Board member Anna MacKinnon, a former state legislator, defended AIDEA’s timeline.

She said the federal Bureau of Land Management didn’t post the details of the coastal plain lease sale until early December.

And in the days following, she said, conversations ramped up about AIDEA bidding on the leases because of opinion columns written by former Alaska Govs. Bill Walker and Frank Murkowski.

At Wednesday’s meeting, Murkowski told board members the state has an “extraordinary opportunity” to buy the leases because, he argued, they’d basically be 50% off. The state gets half of the lease-sale revenue.

“The future of the state, from the standpoint of oil production, is more production,” he said. “You need more production. You need more leases.”

Murkowski has long supported opening the coastal plain to oil development, and his daughter, U.S. Sen. Lisa Murkowski, spearheaded the provision in a 2017 tax act to allow drilling there, reversing decades of protections.

Board members said ensuring oil development happens is good for the economy.

Board Chair Dana Pruhs said approving the money for the leases is also a way to protect “the sovereign rights of the state” and “40 years of everybody’s efforts to open up the coastal plain in ANWR.”

That’s because if a tract doesn’t get any bids in next month’s lease sale, then the federal government maintains control of it.

And two weeks after the lease sale, President-elect Joe Biden takes office. Biden has said he opposes drilling in the refuge, and that he’ll take steps to permanently protect the land.

A map shows the Arctic National Wildlife Refuge coastal plain broken into numbered tracts, with some of them shaded gray in the southeast corner to show which pieces of land have been removed from the upcoming lease sale.
A map of the Arctic National Wildlife Refuge coastal plain shows the tracts of land that will be included in an oil and gas lease sale on Jan. 6. The Bureau of Land Management has removed the numbered tracts shaded gray. 

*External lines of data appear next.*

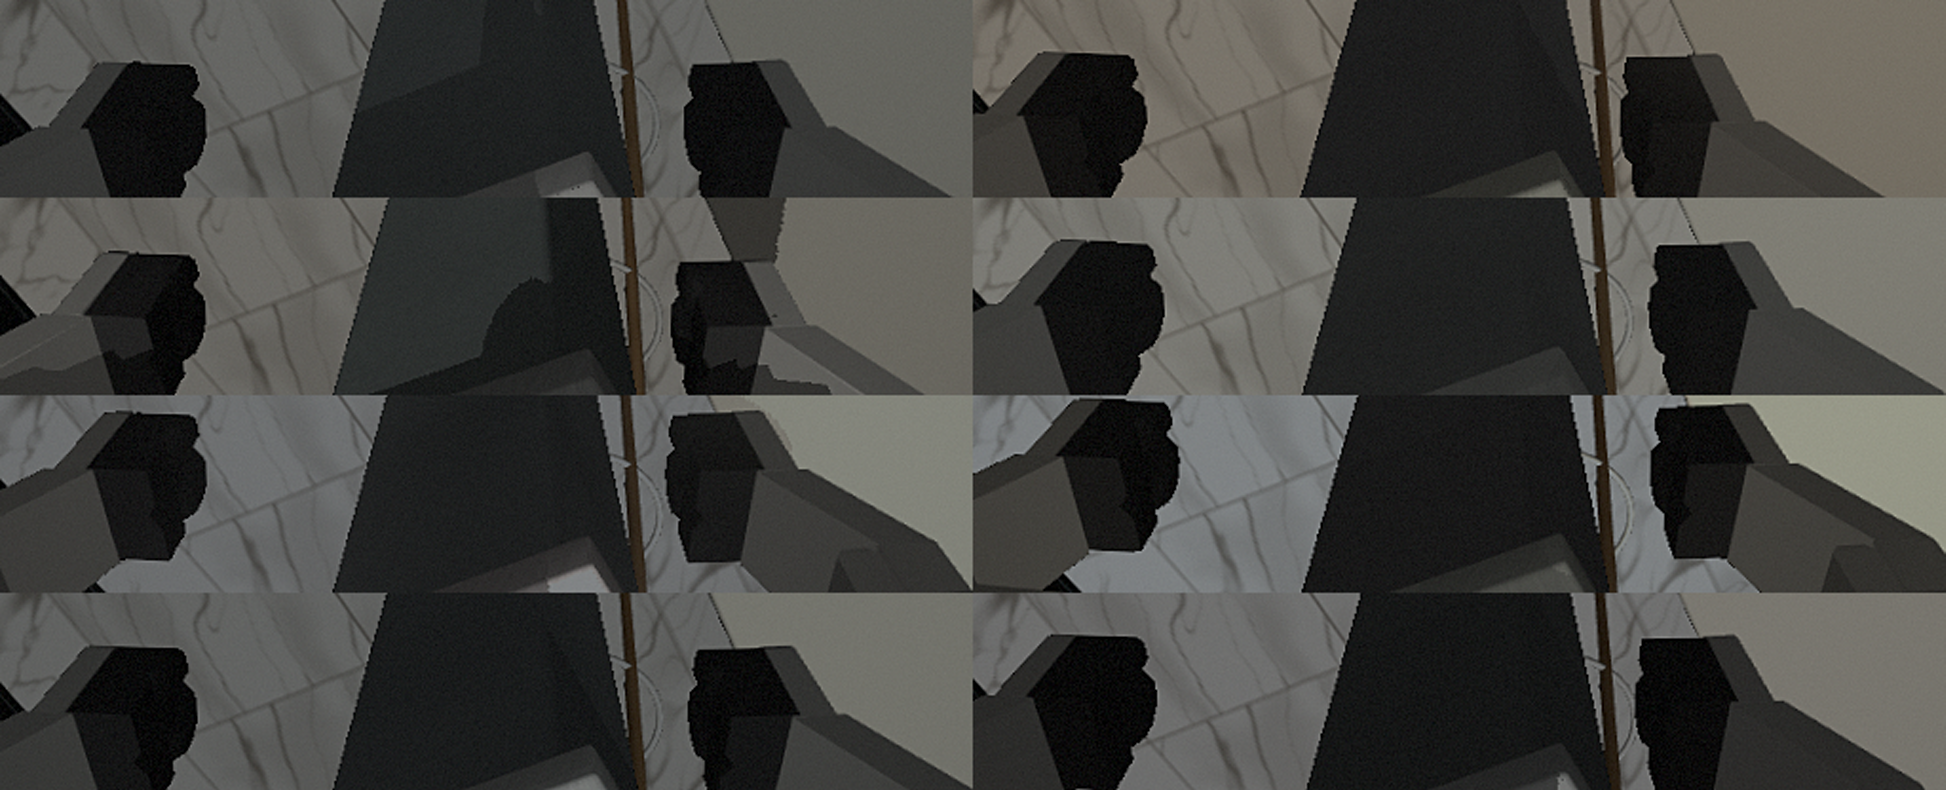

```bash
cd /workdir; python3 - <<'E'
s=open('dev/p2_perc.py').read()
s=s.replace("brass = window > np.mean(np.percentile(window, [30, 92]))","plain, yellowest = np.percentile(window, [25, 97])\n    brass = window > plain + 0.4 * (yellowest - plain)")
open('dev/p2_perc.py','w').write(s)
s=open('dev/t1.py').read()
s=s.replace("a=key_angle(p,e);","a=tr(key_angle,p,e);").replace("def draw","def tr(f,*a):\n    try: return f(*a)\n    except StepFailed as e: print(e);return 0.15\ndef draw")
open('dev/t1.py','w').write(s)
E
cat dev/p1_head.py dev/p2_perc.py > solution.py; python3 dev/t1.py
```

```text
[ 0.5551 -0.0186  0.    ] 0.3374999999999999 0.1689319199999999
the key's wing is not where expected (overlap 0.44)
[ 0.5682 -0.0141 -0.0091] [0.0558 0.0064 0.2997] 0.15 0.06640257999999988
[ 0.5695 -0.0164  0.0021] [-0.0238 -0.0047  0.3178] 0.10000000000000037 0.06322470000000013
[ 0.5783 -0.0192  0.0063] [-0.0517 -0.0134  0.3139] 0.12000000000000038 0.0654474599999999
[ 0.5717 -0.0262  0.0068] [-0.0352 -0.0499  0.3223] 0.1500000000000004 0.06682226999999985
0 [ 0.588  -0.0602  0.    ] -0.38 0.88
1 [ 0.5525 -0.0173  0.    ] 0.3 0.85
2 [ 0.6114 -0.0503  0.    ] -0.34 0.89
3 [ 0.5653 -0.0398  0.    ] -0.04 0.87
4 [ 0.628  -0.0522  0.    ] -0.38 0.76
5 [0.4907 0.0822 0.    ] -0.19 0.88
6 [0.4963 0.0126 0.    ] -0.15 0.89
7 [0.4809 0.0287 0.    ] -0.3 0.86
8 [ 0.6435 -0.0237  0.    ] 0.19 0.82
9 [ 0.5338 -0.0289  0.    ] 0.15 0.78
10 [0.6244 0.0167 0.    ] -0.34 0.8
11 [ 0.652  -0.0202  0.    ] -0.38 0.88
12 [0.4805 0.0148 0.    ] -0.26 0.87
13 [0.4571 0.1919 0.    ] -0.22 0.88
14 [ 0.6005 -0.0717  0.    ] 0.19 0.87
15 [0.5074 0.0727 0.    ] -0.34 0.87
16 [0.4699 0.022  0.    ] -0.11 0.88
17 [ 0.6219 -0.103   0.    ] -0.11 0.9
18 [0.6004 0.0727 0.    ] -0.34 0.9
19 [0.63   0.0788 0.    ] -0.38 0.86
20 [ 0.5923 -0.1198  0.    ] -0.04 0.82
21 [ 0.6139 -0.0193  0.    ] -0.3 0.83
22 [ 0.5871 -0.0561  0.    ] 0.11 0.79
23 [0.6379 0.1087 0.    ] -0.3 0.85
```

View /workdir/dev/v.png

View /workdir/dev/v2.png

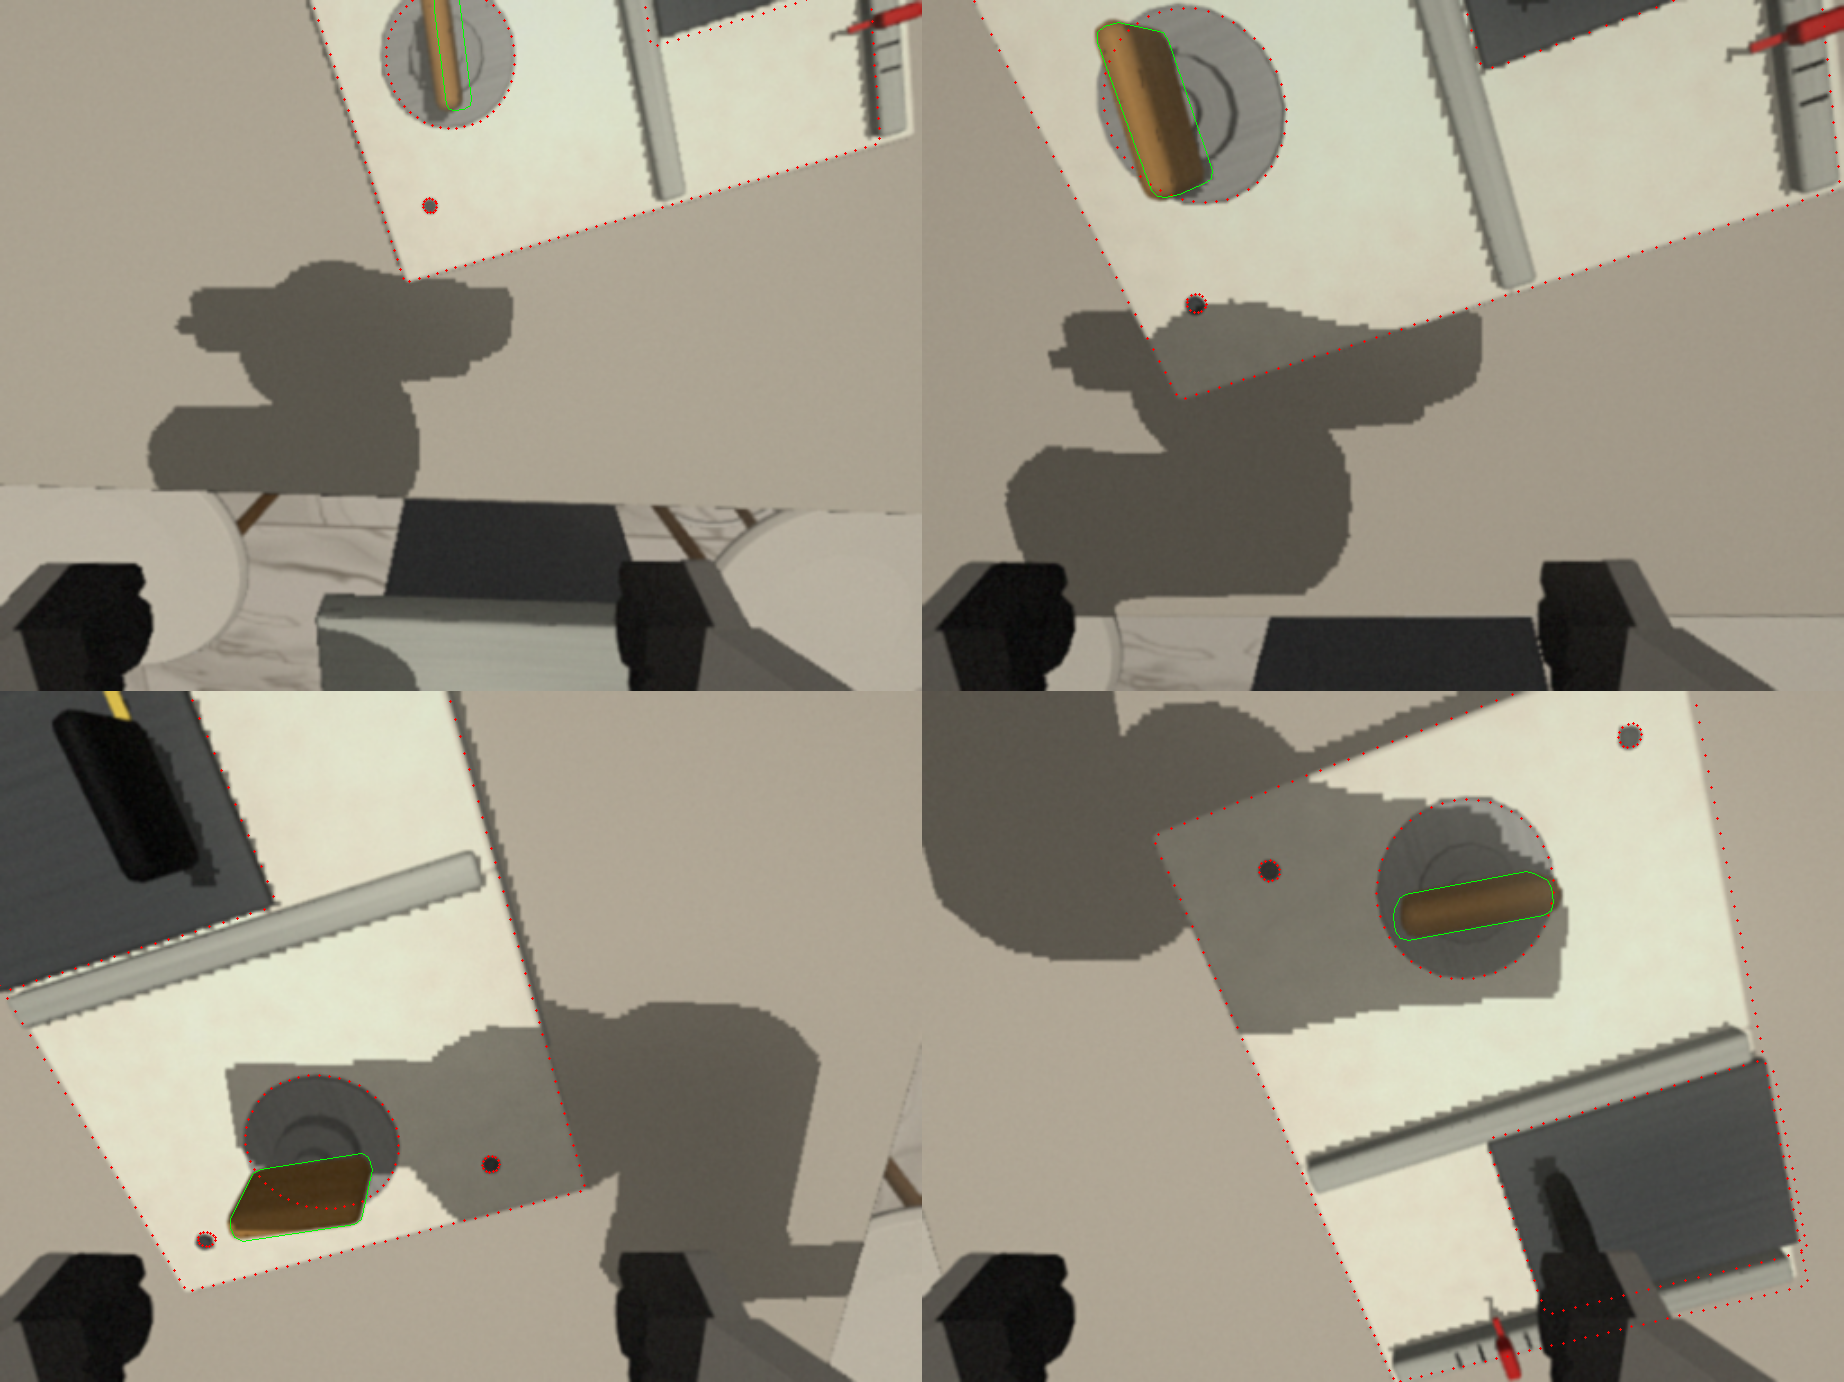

Wednesday’s vote means AIDEA’s director, Alan Weitzner, now has the authority to evaluate the land available to lease and decide on bidding.

He has until 4 p.m. next Thursday to submit any sealed bids to the Bureau of Land Management.

The federal government will open all of the offers on Jan. 6 and award the leases to the highest qualified bidders.

But two major uncertainties still loom.

Groups opposed to drilling have asked a federal judge to step in and block the upcoming sale. A ruling is expected by Jan. 6.

Also, the Anchorage Daily News reported, Wednesday’s vote by the board could be challenged because of unconfirmed appointees.